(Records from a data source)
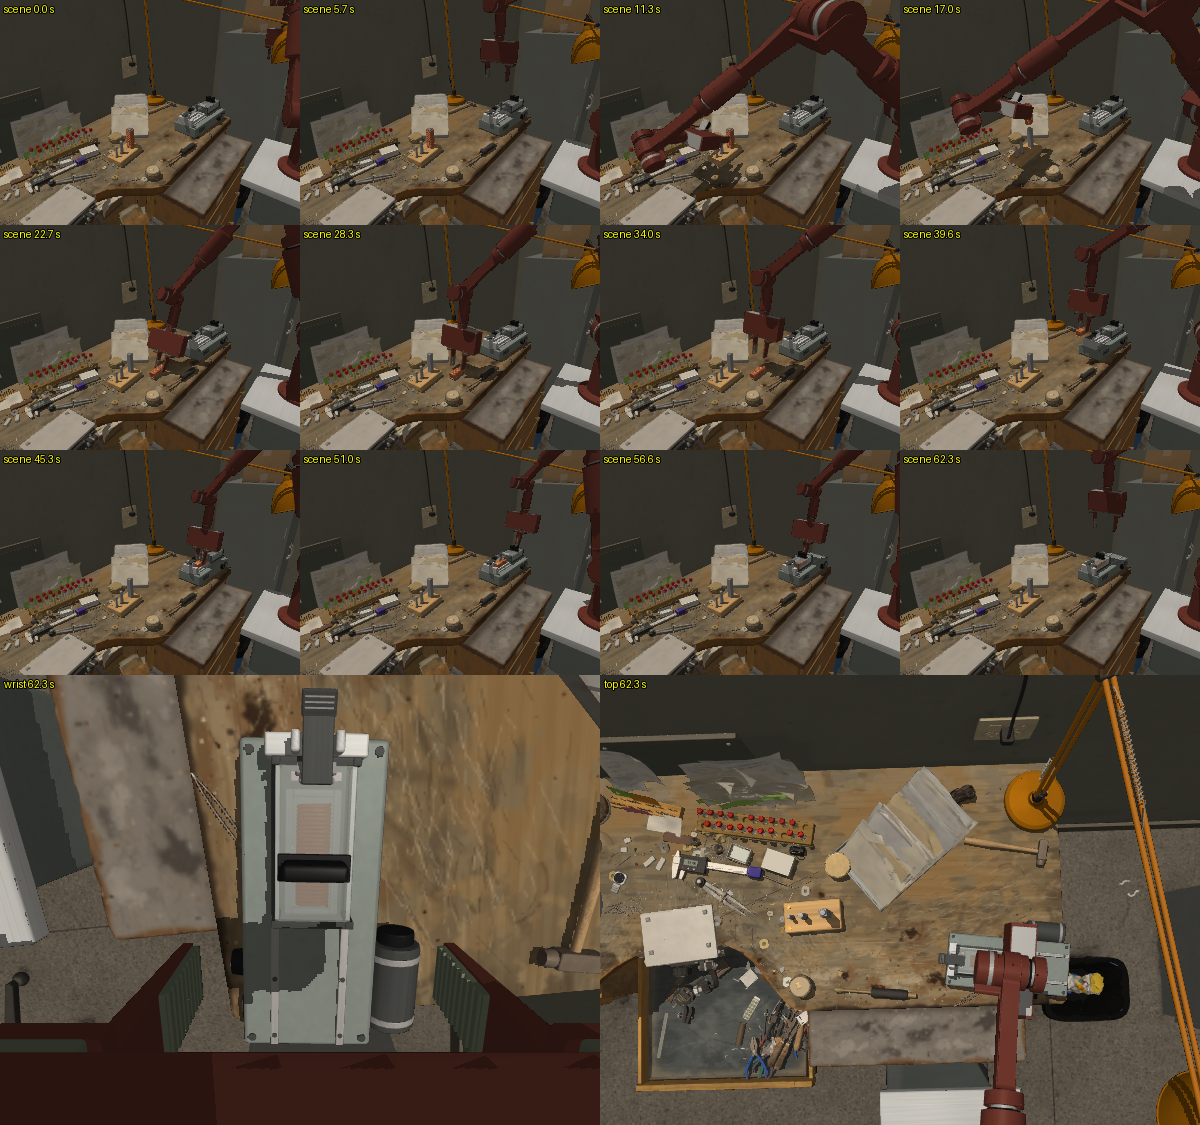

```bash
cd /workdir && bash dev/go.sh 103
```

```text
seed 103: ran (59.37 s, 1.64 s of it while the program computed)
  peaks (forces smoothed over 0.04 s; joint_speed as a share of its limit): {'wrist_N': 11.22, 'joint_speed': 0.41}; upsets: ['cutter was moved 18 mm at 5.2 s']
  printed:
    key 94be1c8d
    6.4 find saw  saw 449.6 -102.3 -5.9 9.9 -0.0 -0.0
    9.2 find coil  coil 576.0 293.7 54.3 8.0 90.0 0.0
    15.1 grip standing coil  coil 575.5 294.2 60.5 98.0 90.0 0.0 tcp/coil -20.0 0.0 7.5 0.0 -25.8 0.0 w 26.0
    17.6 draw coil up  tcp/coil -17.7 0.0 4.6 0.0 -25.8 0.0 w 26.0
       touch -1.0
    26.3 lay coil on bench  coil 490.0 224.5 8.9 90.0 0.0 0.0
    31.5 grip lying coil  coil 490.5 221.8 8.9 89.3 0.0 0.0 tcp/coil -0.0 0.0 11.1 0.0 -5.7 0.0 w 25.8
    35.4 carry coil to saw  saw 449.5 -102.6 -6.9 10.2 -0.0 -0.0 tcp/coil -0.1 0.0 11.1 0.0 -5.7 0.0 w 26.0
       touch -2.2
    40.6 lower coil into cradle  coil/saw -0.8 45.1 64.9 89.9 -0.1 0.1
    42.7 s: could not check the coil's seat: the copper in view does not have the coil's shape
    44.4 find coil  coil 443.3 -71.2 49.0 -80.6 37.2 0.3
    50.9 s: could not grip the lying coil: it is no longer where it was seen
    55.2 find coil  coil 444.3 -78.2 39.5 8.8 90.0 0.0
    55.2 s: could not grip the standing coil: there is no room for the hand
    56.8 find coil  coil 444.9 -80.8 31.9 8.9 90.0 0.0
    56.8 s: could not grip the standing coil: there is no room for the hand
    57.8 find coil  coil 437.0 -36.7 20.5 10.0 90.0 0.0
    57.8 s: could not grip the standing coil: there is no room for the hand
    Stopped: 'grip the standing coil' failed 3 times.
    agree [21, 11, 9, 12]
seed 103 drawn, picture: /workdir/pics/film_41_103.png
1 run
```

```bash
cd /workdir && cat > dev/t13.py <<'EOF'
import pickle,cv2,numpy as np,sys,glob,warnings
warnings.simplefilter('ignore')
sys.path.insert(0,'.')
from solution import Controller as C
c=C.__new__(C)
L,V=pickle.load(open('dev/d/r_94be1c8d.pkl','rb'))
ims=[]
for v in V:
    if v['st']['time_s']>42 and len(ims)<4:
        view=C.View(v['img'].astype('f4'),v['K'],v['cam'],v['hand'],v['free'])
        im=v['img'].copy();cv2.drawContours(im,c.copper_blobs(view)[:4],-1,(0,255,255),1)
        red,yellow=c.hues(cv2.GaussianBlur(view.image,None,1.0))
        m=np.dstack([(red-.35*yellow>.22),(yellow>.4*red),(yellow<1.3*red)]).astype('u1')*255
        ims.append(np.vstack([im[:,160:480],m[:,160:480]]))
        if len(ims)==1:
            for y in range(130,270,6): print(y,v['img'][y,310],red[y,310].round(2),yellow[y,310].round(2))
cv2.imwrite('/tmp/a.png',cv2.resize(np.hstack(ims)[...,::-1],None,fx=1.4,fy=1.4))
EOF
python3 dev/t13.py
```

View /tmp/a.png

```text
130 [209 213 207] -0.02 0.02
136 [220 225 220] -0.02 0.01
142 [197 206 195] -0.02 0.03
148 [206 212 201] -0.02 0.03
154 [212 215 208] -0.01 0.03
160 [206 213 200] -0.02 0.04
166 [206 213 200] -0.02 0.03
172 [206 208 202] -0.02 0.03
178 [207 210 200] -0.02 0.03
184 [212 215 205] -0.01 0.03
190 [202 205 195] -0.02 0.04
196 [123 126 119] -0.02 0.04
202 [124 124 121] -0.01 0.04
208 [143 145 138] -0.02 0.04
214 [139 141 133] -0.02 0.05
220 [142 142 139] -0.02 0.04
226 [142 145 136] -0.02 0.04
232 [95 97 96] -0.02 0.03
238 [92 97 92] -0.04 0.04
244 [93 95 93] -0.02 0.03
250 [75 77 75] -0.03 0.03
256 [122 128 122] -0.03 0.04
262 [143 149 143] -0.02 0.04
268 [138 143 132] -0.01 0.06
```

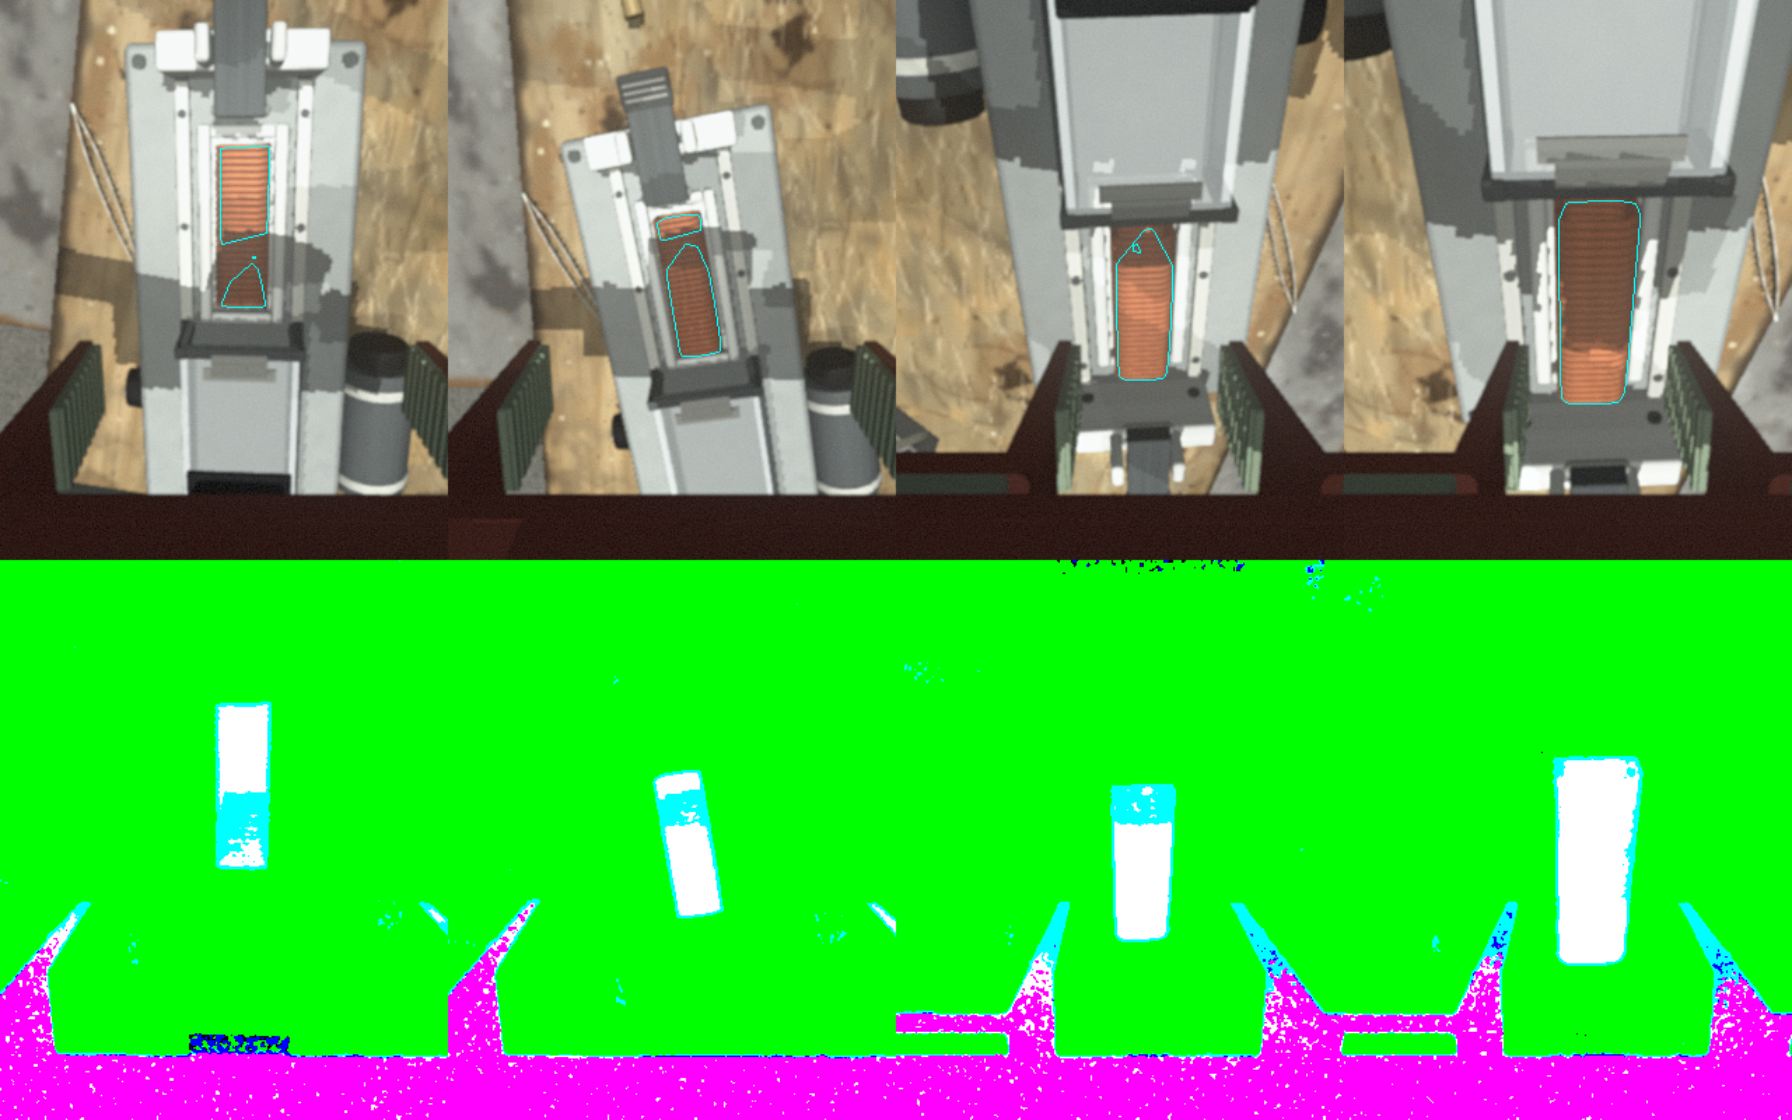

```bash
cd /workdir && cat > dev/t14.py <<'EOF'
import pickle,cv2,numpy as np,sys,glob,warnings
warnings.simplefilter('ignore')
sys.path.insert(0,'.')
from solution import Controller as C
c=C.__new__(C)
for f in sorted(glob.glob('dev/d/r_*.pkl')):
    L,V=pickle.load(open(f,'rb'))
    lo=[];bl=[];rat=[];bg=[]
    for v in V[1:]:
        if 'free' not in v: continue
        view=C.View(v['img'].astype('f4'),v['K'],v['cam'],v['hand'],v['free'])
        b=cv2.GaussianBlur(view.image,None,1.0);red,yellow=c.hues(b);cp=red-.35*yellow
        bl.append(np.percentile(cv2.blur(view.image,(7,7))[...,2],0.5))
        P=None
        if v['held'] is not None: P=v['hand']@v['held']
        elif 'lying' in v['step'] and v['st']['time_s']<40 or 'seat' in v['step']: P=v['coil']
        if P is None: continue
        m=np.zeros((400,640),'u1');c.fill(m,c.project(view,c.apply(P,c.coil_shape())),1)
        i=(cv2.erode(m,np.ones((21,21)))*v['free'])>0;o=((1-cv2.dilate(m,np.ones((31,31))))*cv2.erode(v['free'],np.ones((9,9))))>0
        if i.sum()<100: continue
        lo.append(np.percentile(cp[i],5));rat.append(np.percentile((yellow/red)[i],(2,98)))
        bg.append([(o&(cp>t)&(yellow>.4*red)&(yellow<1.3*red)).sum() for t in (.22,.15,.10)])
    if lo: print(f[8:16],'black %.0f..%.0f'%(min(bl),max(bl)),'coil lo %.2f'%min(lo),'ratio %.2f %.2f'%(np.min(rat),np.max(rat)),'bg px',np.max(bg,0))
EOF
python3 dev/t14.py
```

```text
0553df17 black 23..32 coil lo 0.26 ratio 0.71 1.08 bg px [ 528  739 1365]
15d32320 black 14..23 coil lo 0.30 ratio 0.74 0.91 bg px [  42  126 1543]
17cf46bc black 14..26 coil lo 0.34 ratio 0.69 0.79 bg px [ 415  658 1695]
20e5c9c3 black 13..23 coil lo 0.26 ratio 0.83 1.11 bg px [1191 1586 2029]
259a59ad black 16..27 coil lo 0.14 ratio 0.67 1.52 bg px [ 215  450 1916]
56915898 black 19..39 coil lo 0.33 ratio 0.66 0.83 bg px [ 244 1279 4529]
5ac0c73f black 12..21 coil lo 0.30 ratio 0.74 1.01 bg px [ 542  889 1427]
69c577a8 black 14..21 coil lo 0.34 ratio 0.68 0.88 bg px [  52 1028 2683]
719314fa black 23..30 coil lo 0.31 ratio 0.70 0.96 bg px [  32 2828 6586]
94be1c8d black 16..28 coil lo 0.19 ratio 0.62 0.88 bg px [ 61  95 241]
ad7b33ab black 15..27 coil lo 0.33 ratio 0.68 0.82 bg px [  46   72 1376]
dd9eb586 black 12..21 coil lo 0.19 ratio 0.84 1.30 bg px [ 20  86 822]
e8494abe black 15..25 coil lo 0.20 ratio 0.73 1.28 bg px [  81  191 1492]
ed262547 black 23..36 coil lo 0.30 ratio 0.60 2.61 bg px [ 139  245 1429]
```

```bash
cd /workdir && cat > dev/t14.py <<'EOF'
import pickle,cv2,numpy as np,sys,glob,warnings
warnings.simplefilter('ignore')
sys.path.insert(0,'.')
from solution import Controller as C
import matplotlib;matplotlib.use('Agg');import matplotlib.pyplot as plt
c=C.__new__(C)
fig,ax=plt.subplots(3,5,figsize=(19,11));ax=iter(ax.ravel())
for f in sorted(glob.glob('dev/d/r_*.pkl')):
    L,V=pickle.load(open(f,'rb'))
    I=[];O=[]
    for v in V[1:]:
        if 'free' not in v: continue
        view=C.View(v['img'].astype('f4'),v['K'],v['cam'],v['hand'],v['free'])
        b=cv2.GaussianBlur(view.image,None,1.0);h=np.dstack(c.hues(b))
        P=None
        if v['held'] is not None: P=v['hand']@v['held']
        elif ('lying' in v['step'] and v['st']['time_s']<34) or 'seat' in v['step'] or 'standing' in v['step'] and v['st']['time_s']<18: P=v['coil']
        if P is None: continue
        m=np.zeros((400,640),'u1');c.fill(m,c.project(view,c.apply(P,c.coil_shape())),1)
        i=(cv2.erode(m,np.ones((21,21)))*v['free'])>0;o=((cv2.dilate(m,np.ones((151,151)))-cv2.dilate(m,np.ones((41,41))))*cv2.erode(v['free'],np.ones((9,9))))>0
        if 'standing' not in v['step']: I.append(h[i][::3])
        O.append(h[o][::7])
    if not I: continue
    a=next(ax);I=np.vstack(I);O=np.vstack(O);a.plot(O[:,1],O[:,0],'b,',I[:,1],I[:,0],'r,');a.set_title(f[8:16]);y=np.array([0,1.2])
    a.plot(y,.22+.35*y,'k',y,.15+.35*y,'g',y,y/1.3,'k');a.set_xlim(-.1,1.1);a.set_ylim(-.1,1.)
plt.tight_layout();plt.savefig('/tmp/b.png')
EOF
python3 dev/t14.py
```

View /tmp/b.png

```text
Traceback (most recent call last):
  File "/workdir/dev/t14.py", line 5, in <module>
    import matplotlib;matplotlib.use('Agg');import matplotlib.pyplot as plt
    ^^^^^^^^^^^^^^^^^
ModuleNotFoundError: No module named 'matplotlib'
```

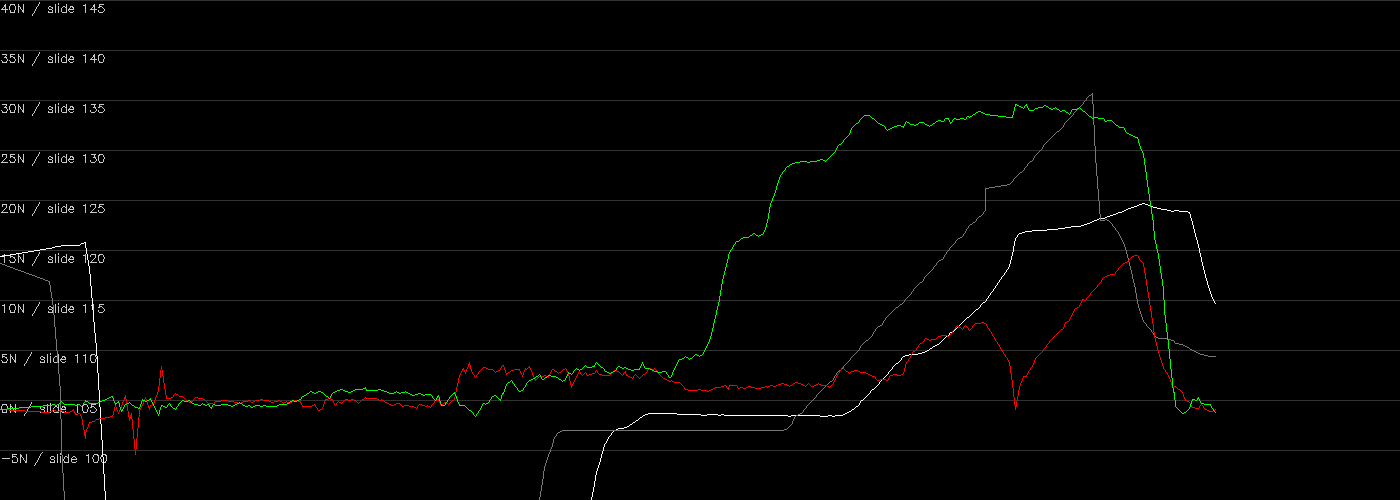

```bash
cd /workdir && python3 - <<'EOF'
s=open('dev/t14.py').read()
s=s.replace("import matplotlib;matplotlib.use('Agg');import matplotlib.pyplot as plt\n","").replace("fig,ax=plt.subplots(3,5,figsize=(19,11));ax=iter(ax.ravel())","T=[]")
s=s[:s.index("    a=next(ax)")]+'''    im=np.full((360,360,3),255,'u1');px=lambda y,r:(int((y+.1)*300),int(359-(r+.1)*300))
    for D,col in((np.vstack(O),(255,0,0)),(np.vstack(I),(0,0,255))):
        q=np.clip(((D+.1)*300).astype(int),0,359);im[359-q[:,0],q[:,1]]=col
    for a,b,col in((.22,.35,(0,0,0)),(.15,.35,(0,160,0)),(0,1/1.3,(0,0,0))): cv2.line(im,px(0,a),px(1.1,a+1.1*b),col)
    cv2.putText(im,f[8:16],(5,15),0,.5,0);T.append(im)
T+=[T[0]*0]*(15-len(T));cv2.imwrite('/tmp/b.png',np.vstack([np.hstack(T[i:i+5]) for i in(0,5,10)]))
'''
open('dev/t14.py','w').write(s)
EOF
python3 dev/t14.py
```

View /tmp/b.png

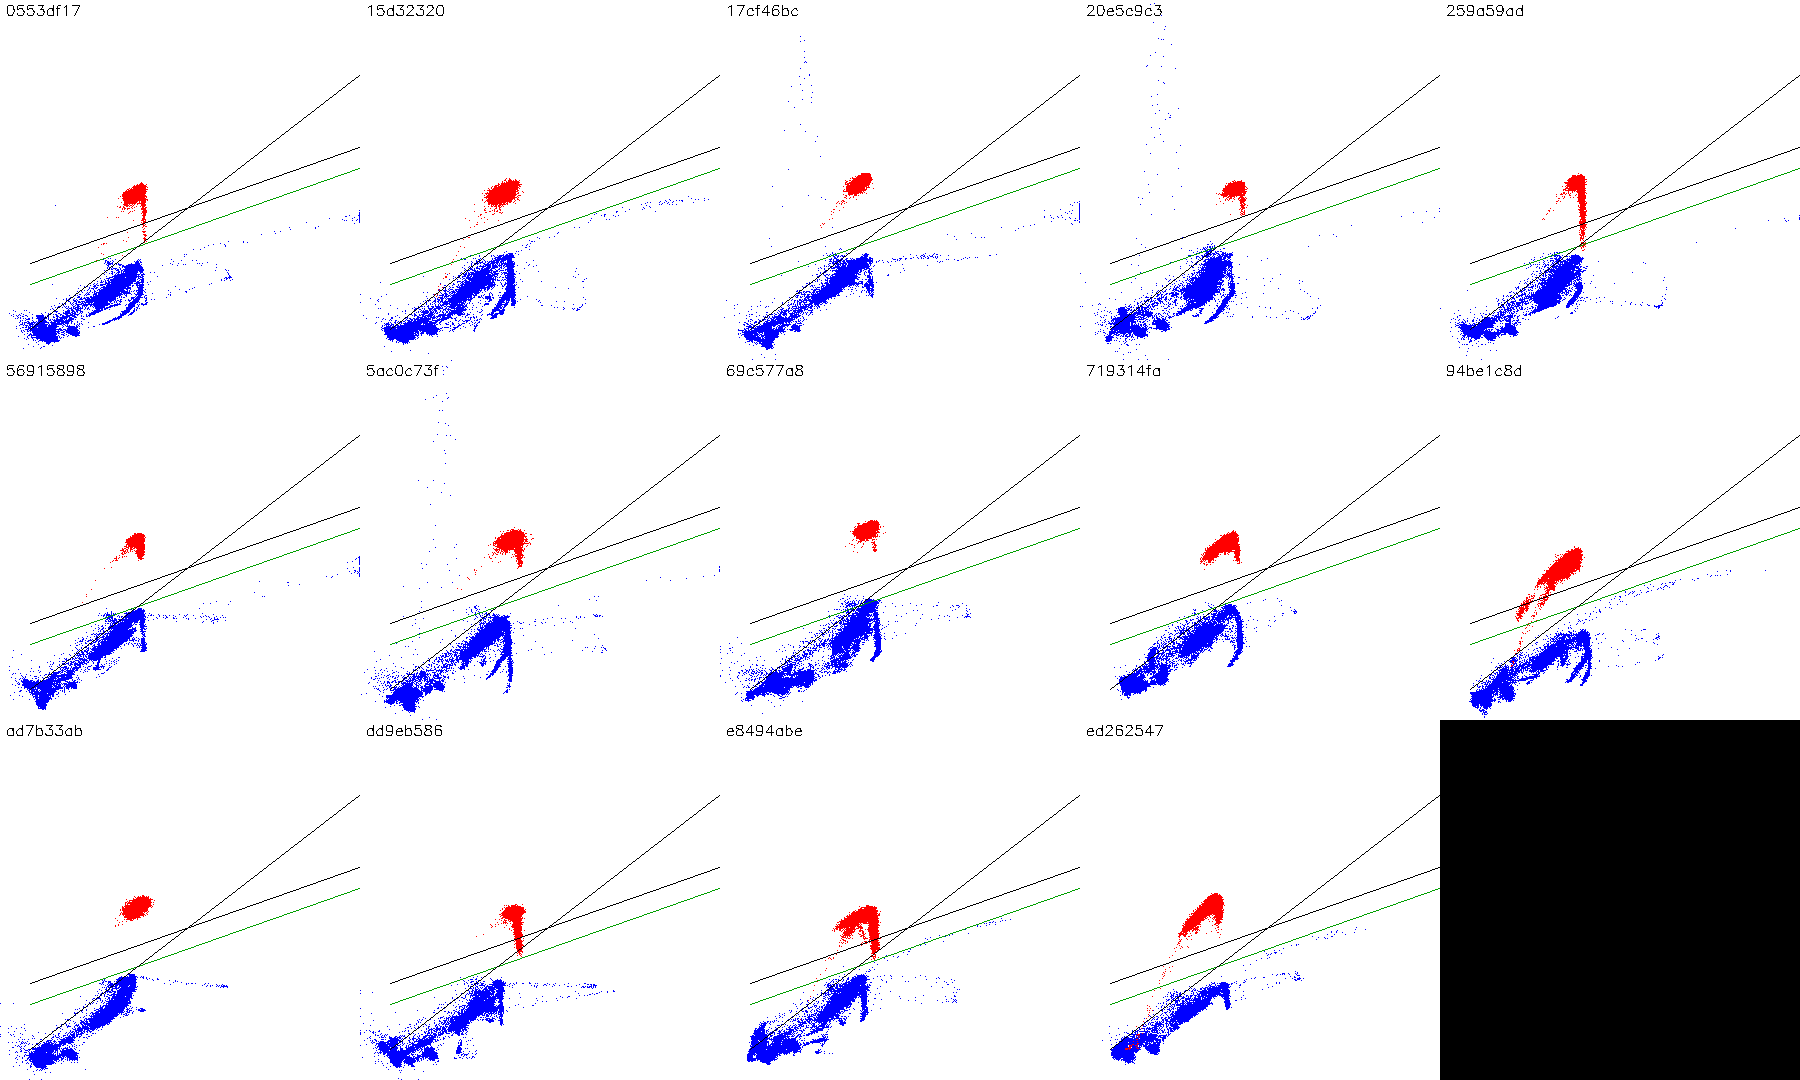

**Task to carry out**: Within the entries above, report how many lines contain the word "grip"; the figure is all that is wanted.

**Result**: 7